I used to party harder back in the day, but now I'm just grateful to be alive, and besides, I like my brain the way it is thank-you-very-much!

Anyway, great post! This made me laugh out loud.

At August 30, 2011 at 6:56 PM , Blogger Joe Clifford said...

Thanks, mob! I am from New England, as well, and I think I could handle an East Coast version a little better. It's this "we're a super cool club" angle that I find so deplorable, and nobody does cooler-than-cool better than the Left Coast. If you go to Burning Man's Facebook page (where we posted this blog post, which went over about as well as you'd think), you see all their stupid secret language. "Have a cool burn, man." It's like Fuck you. Get a job. Pay your taxes. And take off that goofy hat. (But, seriously, if you want a laugh, check out their FB page. It's funny shit.)

At August 31, 2011 at 6:27 AM , Blogger Lynne Barrett said...

I treasure my copy of Aunt Edna's Homemade Jams of the South. A small masterpiece.

At September 1, 2011 at 11:39 AM , Blogger Petronius said...

Interesting. I'll bite again.

Looks like an opportunity for corporate sponsorship. "Burning Man" t-shirts, logos - in the words of someone I read about who went to Haight Ashbury in 1967- "All I needed was a dollar from each hippie to make a fortune."

And you could make money selling bottled water, condoms, crystals, essential oils, cold beer, chilled wine and moist towelettes to this group - you just need to know your target - how much would someone pay just for a cup of water? This may not be a well off group but there are lots of people here and as long as you got some security goons for protection from the types who would want to 'liberate' your goods you would make some money.

At September 1, 2011 at 4:23 PM , Blogger Joe Clifford said...

This is a cash racket, without a doubt.

At September 2, 2011 at 10:24 PM , Blogger Jennifer said...

Joe, the sentence with "grackles" in it has just become my favorite sentence of the year. It's like Nabokov, or something, man. Just beautiful.

At September 2, 2011 at 10:58 PM , Blogger Joe Clifford said...

Thanks, Jennifer! I try. (And it seems so few people appreciate syntax these days. Very cool...)

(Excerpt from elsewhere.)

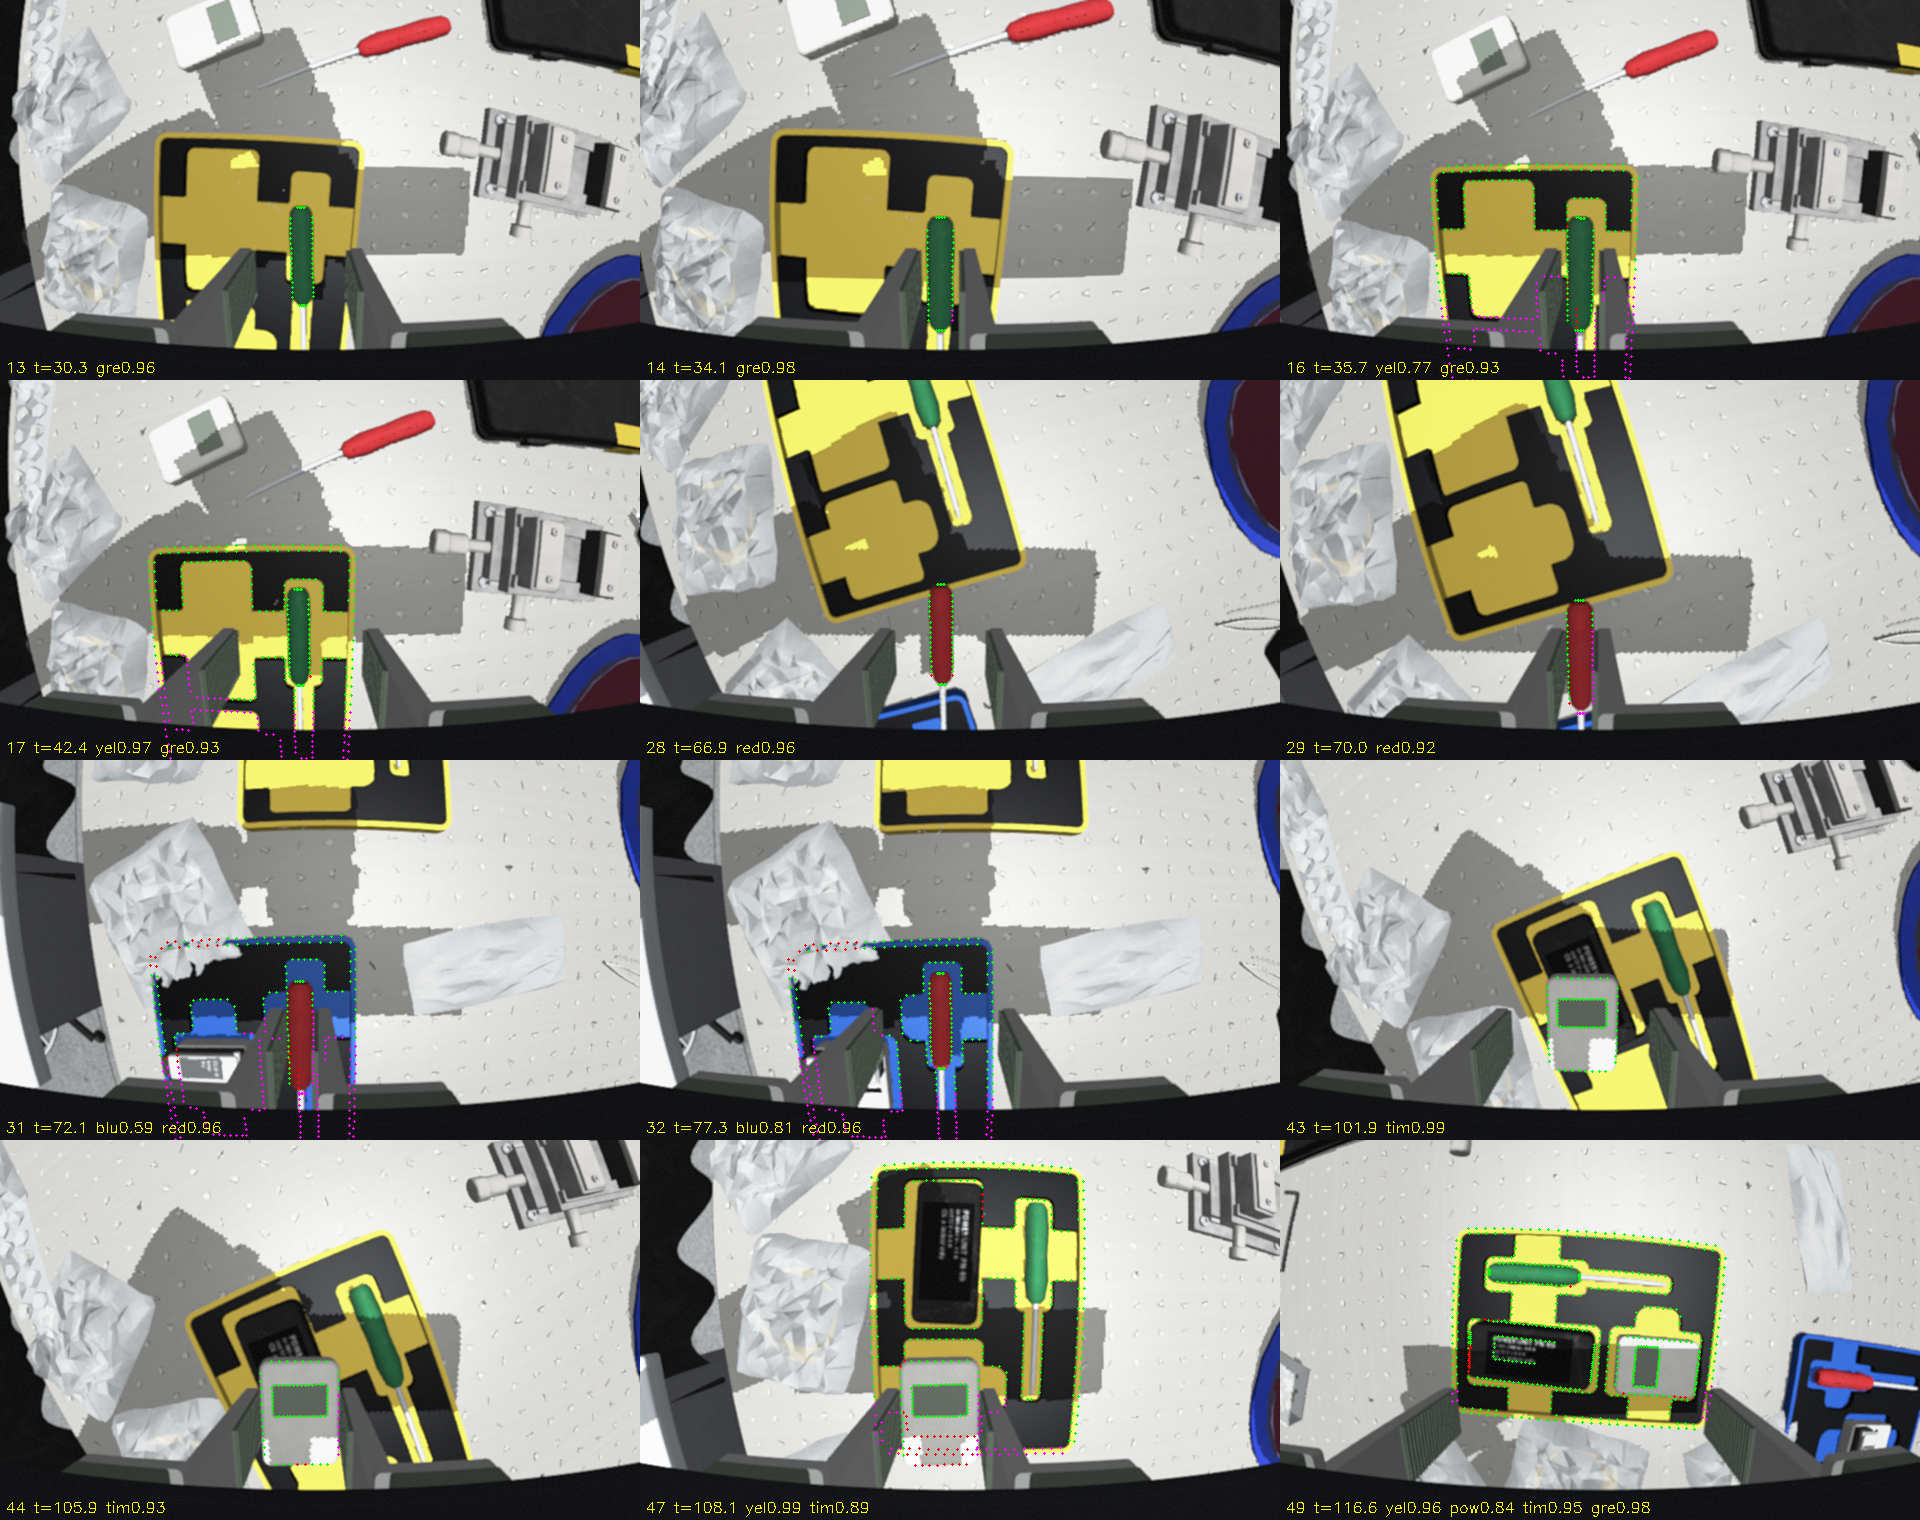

At September 4, 2011 at 7:55 PM , Blogger andyk869 said...

To posters above:

Please, don't ever come to Burning Man, ever.


At September 4, 2011 at 8:24 PM , Blogger Joe Clifford said...

I don't think you have anything to worry about, Andy ;) Thanks for reading!

At October 28, 2011 at 7:07 PM , OpenID said...

Thanks for saying it so I didn't have to touch it, though it's been on my mind.

Recently when a girl I know who is sober, like myself, said she went to Burning Man and spent 5 days in a funk wandering around, trying to find kindred spirits, then described an after party where there were piles of coke, ecstasy and K, I just looked at her and said, "K? Really? Still?" She just shook her head and looked at the ground.

Burning Man, though I've never been either, reminds me of when I was a little vagabond teenager and I stumbled onto a few Rainbow Gatherings. They kept the alcoholics and the alcohol up in what they called "A Camp" and there was breaking things and thrashing shit and all sorts of craziness going on up there.

Down in the forest, where the alcohol wasn't allowed, I thought I might find peace.

Instead, I found lots of old men trying to get into my pants, copious amounts of LSD and giardia. I found people singing, "Jeremiah Was A Bullfrog" with dreadlocks and drum circles and faraway glossy eyes. I managed to obtain a full tie dye one-piece outfit. It makes me shudder to remember that outfit. How did I end up in that outfit?

I found a couple of skeptical hostile people who were like myself, and we fled to "A Camp," had a blast, and eventually, after trying out the gutter punks and all sorts of other subcultural groups, I think I decided (though I'm not certain, I still look) that there is no cultural hub or zen group or "my people" in large numbers.

Mostly, I see the cars with the dirt all over them at certain times of year, with bicycles and costumed people, look at my husband and say, "There they go again." And he gives me a look like he's constipated and wants to vomit at the same time.

At October 28, 2011 at 11:24 PM , Blogger Joe Clifford said...

That was the single best response I may have ever gotten. I love good writing.